"Mrs. Clemm, now over sixty, in her worn black dress made upon all who saw her an impression of dignity, refinement, and deep motherly devotion to her children. Virginia, at the age of twenty-five, retained her beauty, but the large black eyes and raven hair contrasted sadly with the pallor of her face. Poe himself, poor, proud, and ill, anticipating grief and nursing the bitterness that springs from helplessness in the sight of suffering borne by those dear to us, was restless and variable, the creature of contradictory impulses."
Virginia now failed rapidly, Poe was ill, and the household was reduced almost to the starving-point. Winter was upon them; and when at last a sympathizing friend found them she thus describes the situation:—
"There was no clothing upon the bed, which was only straw, but a snow-white counterpane and sheets. The weather was cold, and the sick lady had the dreadful chills that accompany the hectic fever of consumption. She lay on the straw bed wrapped in her husband's great-coat, with a large tortoise-shell cat in her bosom. The wonderful cat seemed conscious of her great usefulness. The coat and the cat were the sufferer's only means of warmth, except as her husband held her hands and her mother her feet. Mrs. Clemm was passionately fond of her daughter, and her distress on account of her illness and poverty and misery was dreadful to see."
This friend at once interested some benevolent people in the case, and poor Virginia's last days were made comfortable by their aid. Poe's heart seemed filled with inexpressible gratitude to all who aided him in this sorest crisis of his life; and although he was much broken by his loss, he rallied once more and was sober and industrious for a time. Mrs. Clemm stood faithfully by him, and even watched over him through some of the fearful seasons of delirium which followed his complete giving up to the habits of drinking and of taking opium.

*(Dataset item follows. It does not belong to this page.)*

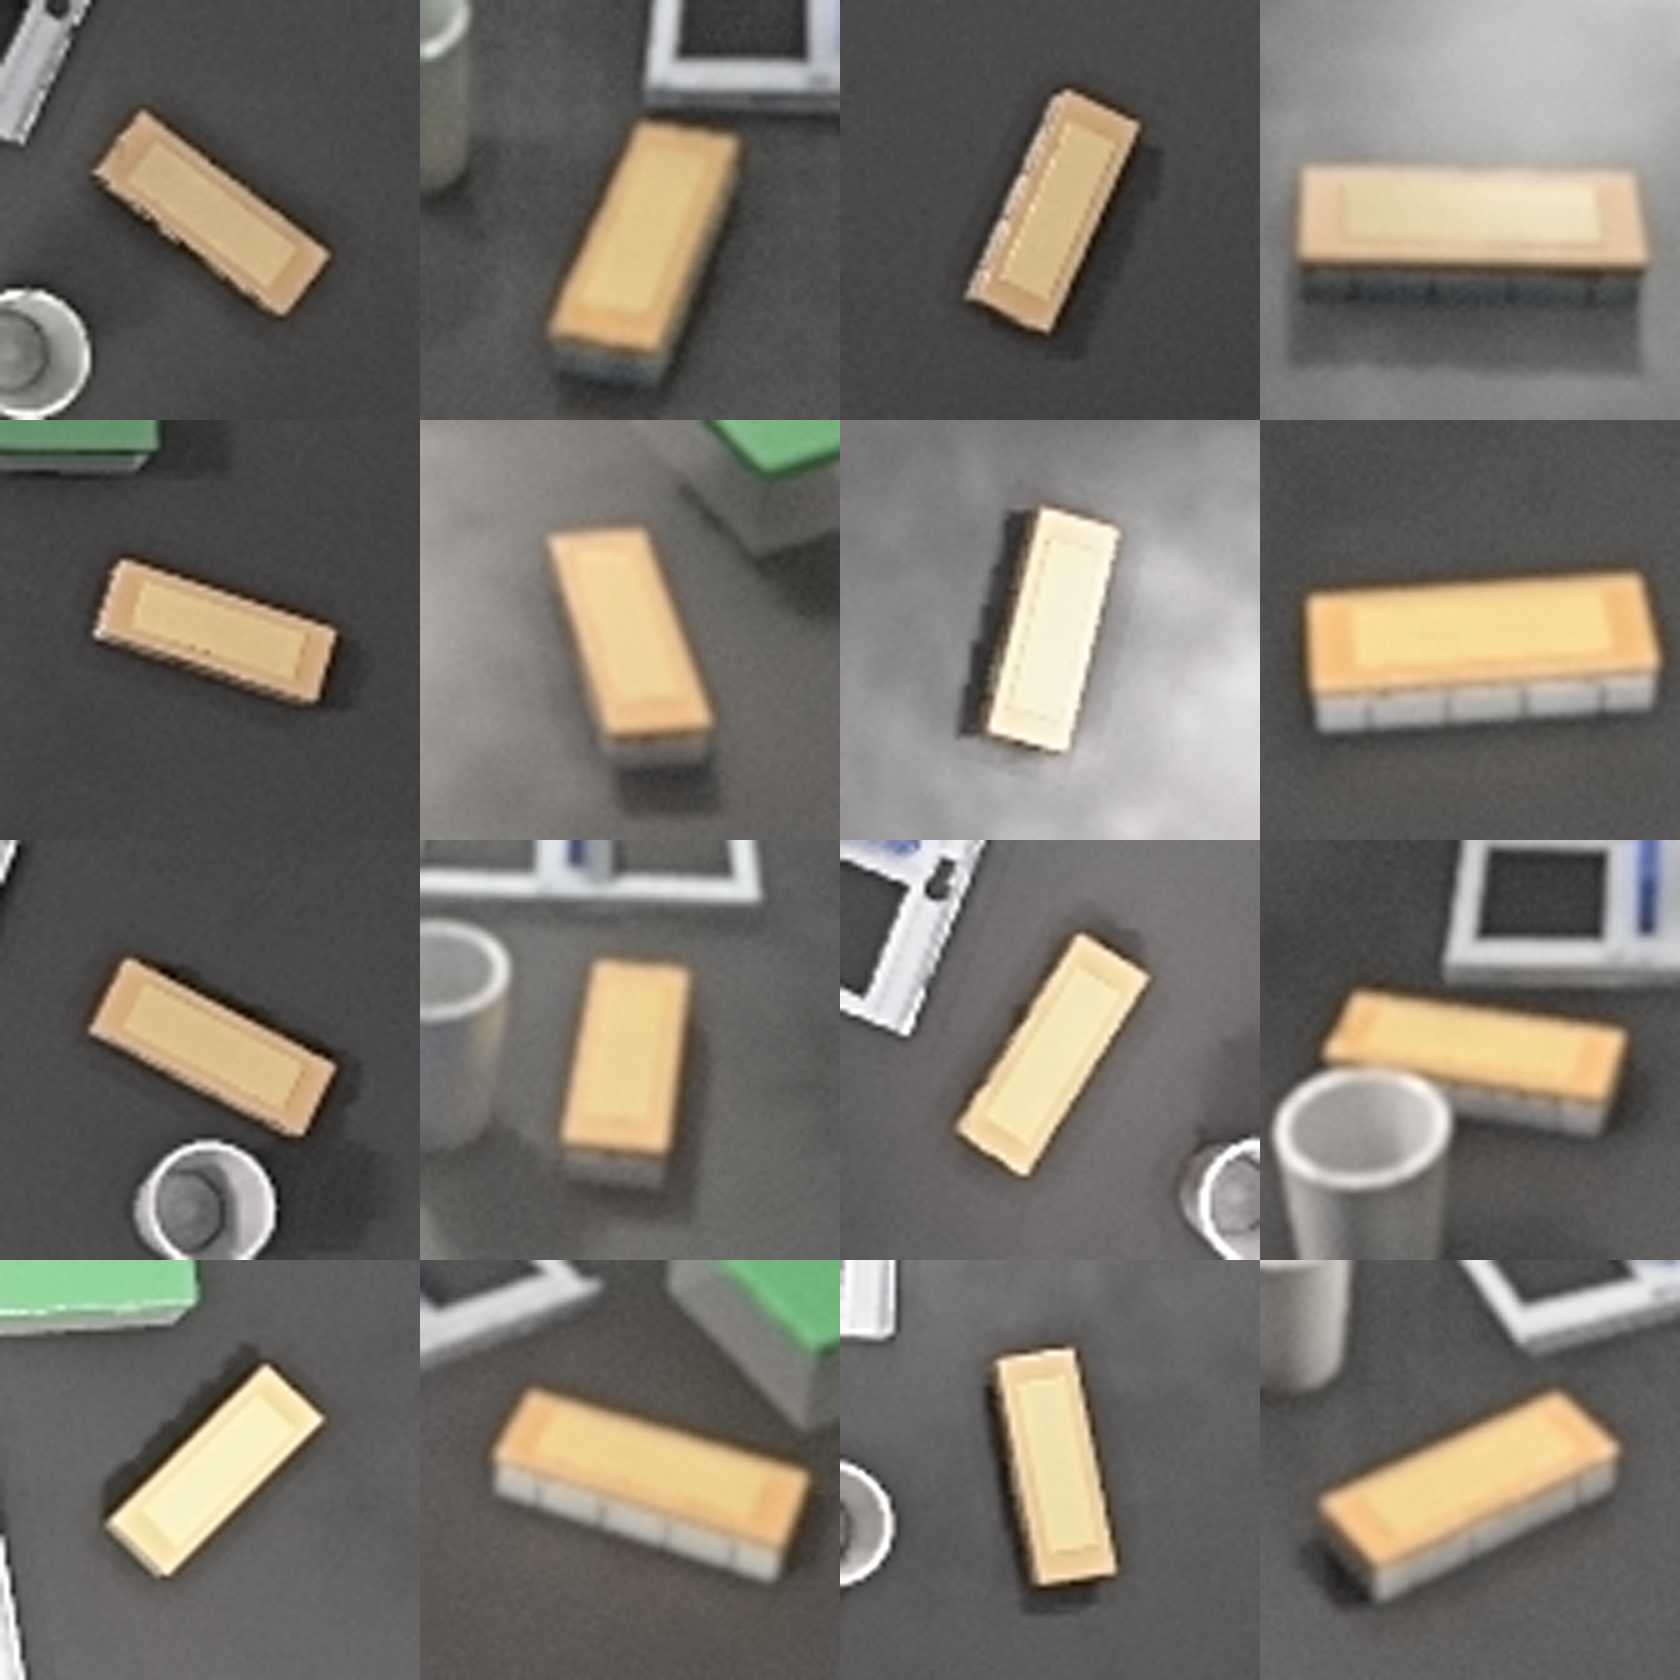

Of the final scenes of this unhappy life it is needless to write. They have been often described, and though the accounts vary, the sum and substance are the same. Poe was attacked with delirium-tremens in Baltimore, and died in a hospital in that city in October, 1849. Beautiful, gifted, and sensitive, proud, ambitious, and daring, endowed with a subtle charm of manner as well as of person, amiable and generous in his home life, loyal and devoted to his family, a very pleasing picture is presented of the man if we look but on this side. Could he have overcome the fatal fascination of drink, we might never have seen the reverse side of all this. As it is, let us cover his follies with our mantle of charity and dwell only upon his genius and his virtues.